In any case, there is one thing due the ex-service men of that war as
well as of the last one: they told about their wars as they were. Almost
every word, to read them or to listen to them, rings profoundly true, or,
at least convincing. But this cannot be said of the deportees.
The deportees came back with hatred and resentment on their tongues and in their pens. They were not tired of war; rather they had an axe to grind and they demanded vengeance. Moreover, since they suffered from an inferiority complex -- there were only some 30.000 of them out of a population of 40 million inhabitants -- they wantonly created a story of horror for a public that always clamored for something more sensational in order the more surely to inspire pity and recognition.
The inflammatory fabrications of one deportee soon inspired similar stories
by others, and they progressively were caught on a treadmill of lies. Although
some deportees were duped by others in this process, most of them managed
quite consciously to blacken the picture even more in their zeal to hold
the limelight. So it was with Ulysses who, during the course of his voyage,
each day added a new adventure to his Odyssey, as much to please the public
taste of the times as to justify his long absence in the eyes of his family.
But, if Ulysses succeeded in creating his own legend and in fixing the attention
of twenty-five centuries of history on it, it is no exaggeration to say
that the deportees failed to do so.
Everything was fine for the deportees during the very first days of the
Liberation. One could not, without risk of being branded a "collaborator"
question what they had to say, even if one would have felt like it. But
slowly, the truth took its revenge. With the passage of time, with a return
to freedom of speech, and with conditions more and more normal, it burst
forth into the light. For example, one could write, sure of expressing the
common uneasiness and of not being incorrect, that "Travelers from
afar can lie with impunity... I have read many accounts by the deportees
and always I felt the reserve, or the pressure. Even David Rousset, at moments,
misleads us; he explains too much." (From a letter by Abbe Marius Perrin
published in Le Pays Roannais, 27 October 1949), or that "La derniere
etape is an imbecilic film that amounts to nothing." (From a letter
by Robert Pernot published in Paroles francaises. 27 November 1949.)
It was fifteen years before the military veteran of World War Two lost
prestige in the eyes of the public; it took less than four years for the
deportees. Except for that difference, their political destiny was the same.
Such is the importance of truth in history.
I would like to cite a personal story which is typical in that it shows
the relative worth which one must accord to all accounts in general.
The scene takes place in a law court, in the fall of 1945. A woman is
seated on the defendant's bench. The Resistance, which suspected her of
collaboration, had not succeeded in killing her before the arrival of the
Americans. Her husband, however, fell in a burst of machine gun fire, at
the corner of a dark street one night in the winter of 1945. I never learned
what the couple actually did, although I had heard, before my own arrest,
the most improbable tales. In order to get to the bottom of it, I went to
There is not much in her record. The witnesses are the more numerous and the more merciless. The principal one among them is a deportee, a former group leader of the local Resistance -- so he says! The judges are plainly embarrassed by the accusations whose substance seems to them to be very questionable.

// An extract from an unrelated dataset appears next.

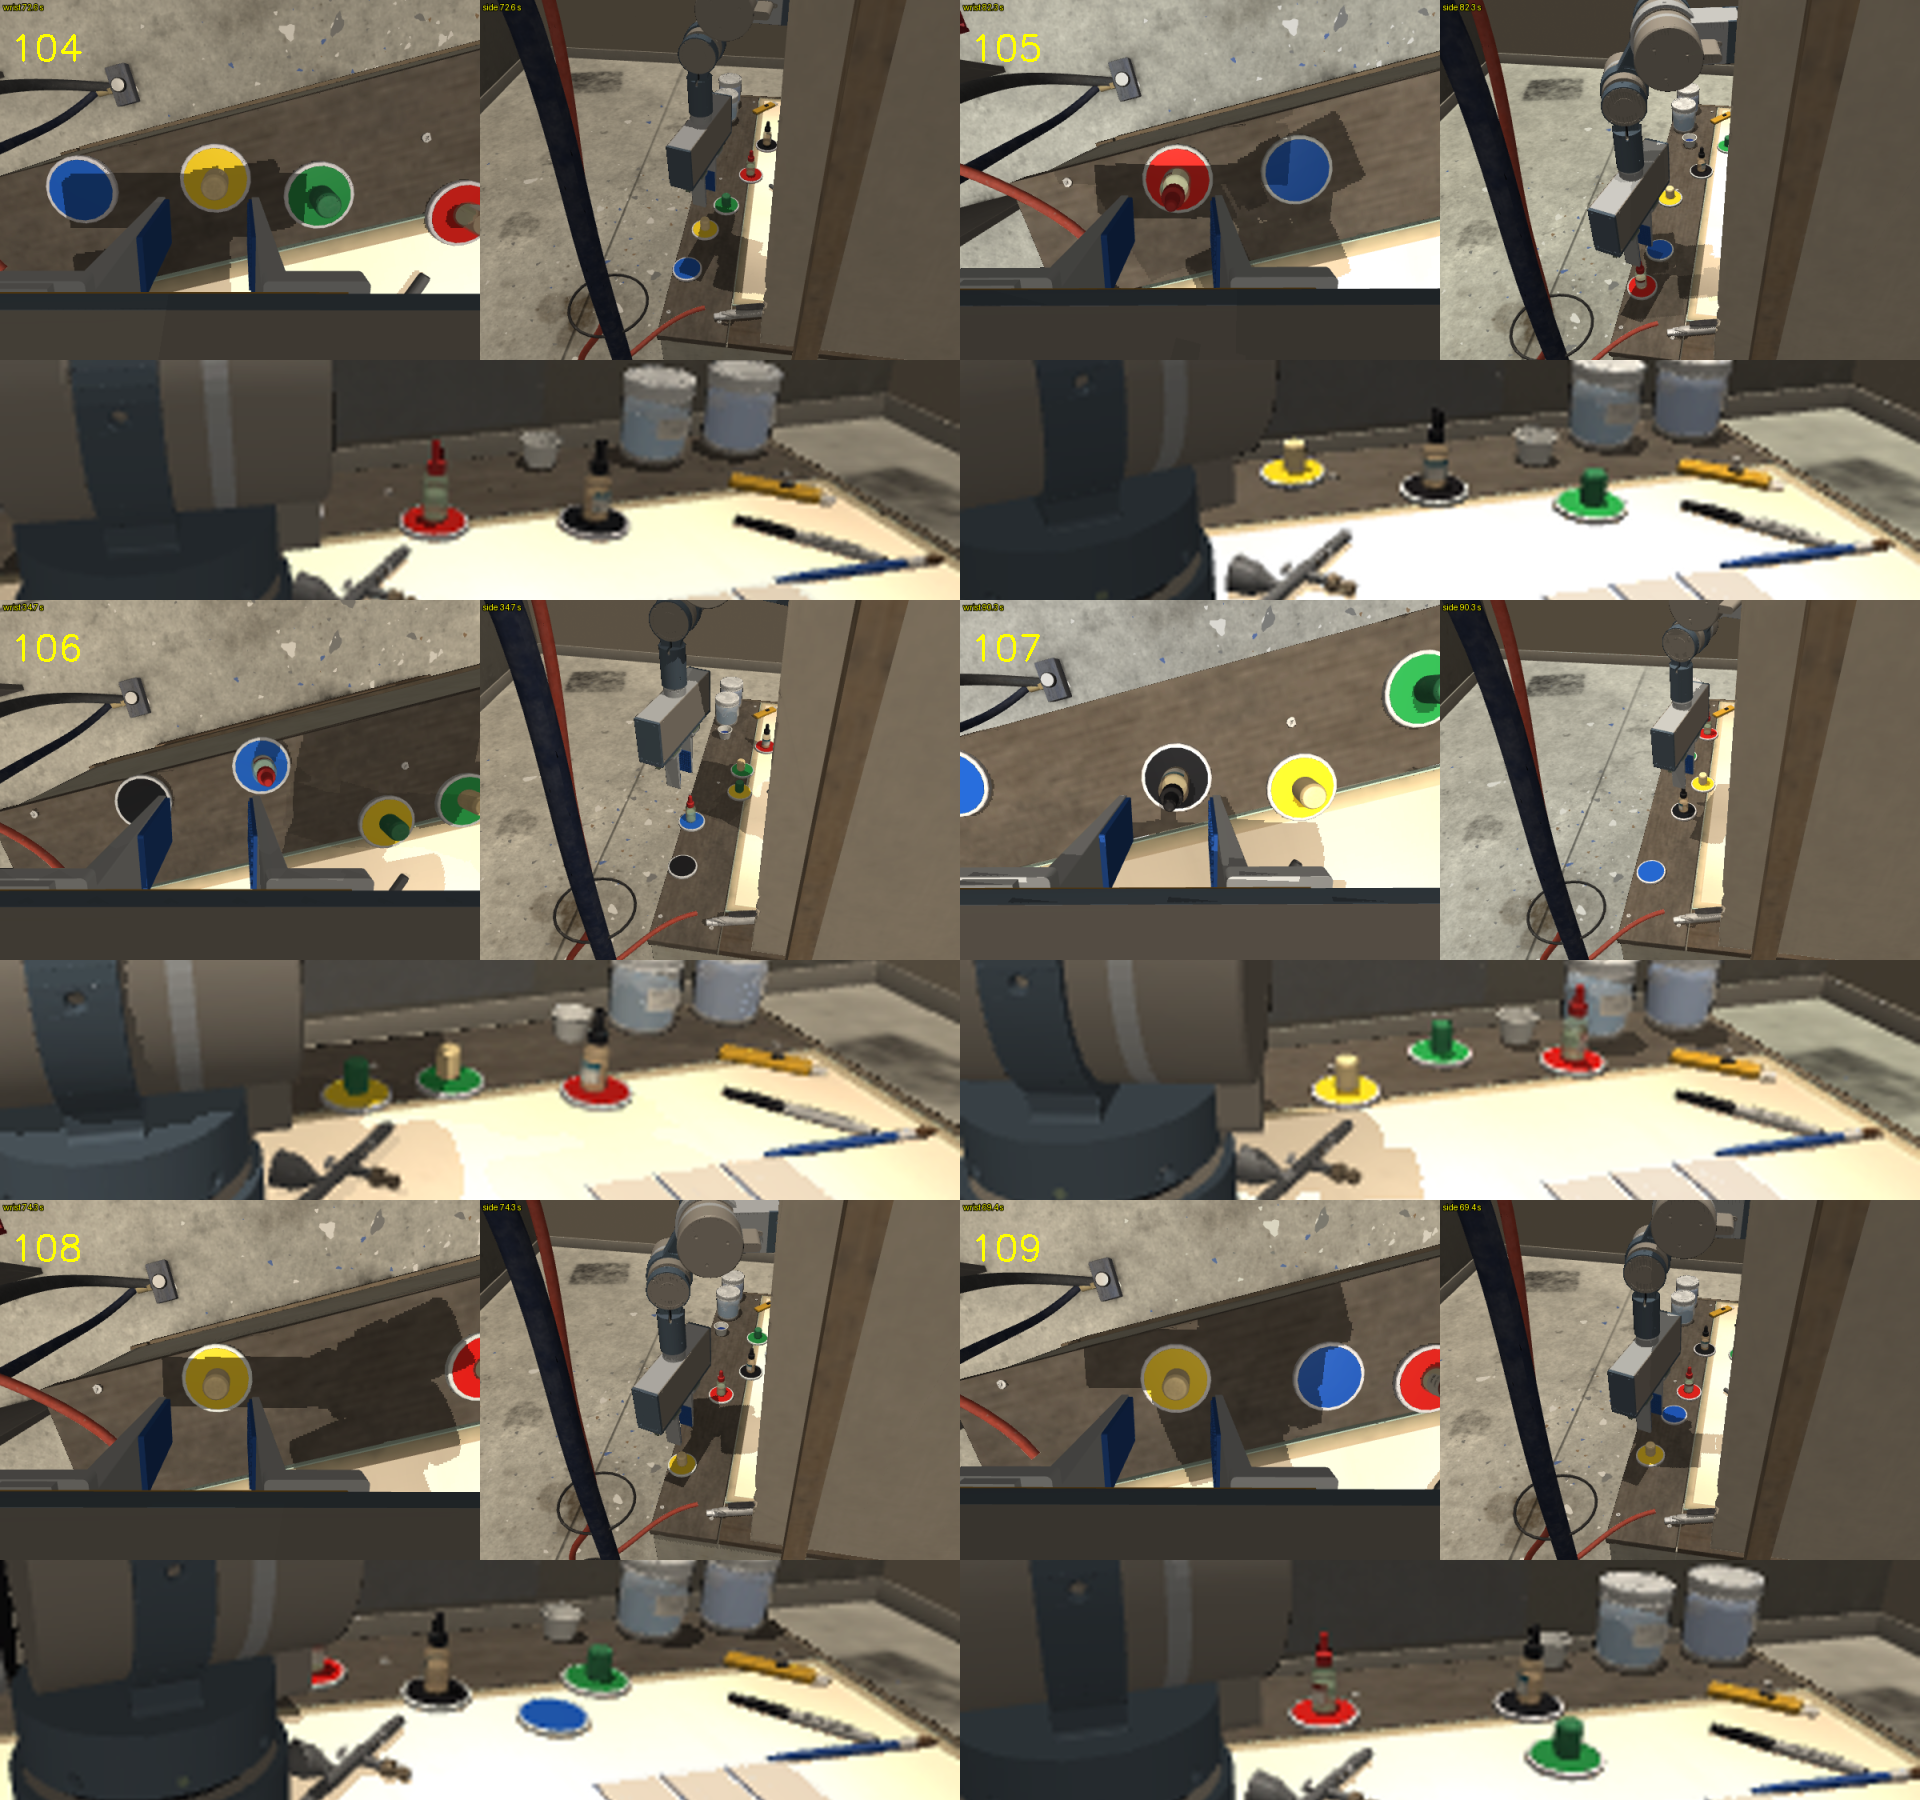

The principal witness arrives. He explains that members of his group
had been informed against to the Germans and that it could on}y have been
by the accused and her husband who lived in their circle and knew their
activities. He adds that he himself has seen the accused in friendly, possibly
amatory, conversation with an officer of the Kommandantur, who lived over
a court behind his parents' shop; that they exchanged papers, etc. The defense
attorney then begins his cross-examination:
Attorney: "You used to go to this shop then?"
Witness: "Yes, just to keep track of this business."
Attorney: "Can you describe the shop?"
(The witness describes the counter, the shelves, the window at the back,
gives the approximate dimensions, etc ...)
Attorney: "It was through the window at the back which looks out
on the court that you saw the accused and the officer exchange papers?"
Attorney: "Then, you can describe just where they were when you
saw them, and where you were in the shop?"
Witness: "The two of them were at the foot of a stairway which led
to the officer's room, the accused with her elbows on the railing, and the
other one very near her ..."
Attorney: "That's enough. (Turning to the court and holding a paper)
Your Honor, there is no spot from which the stairway in question can be
seen: here is a floor plan of the place drawn up by a draftsman."
(The Chief Judge examines the document, passes it to his colleagues,
and admits the evidence.)
Chief Judge: "Do you adhere to your statement?"
Witness: "Well, that is ... It wasn't I who saw ... It was one of
my agents who gave me the report at my request ... "
Chief Judge: "You may step down."
The rest of the affair has no importance at all, since the witness was
not arrested on the spot for perjury and since the accused, having admitted
that she had attended some courses at the Franco-German Institute, which,
as she said, brought about a certain number of friendly relationships between
herself and certain officers of the Kommandatur, was in the end sentenced
to a term in prison for a number of things in which she was only implicated.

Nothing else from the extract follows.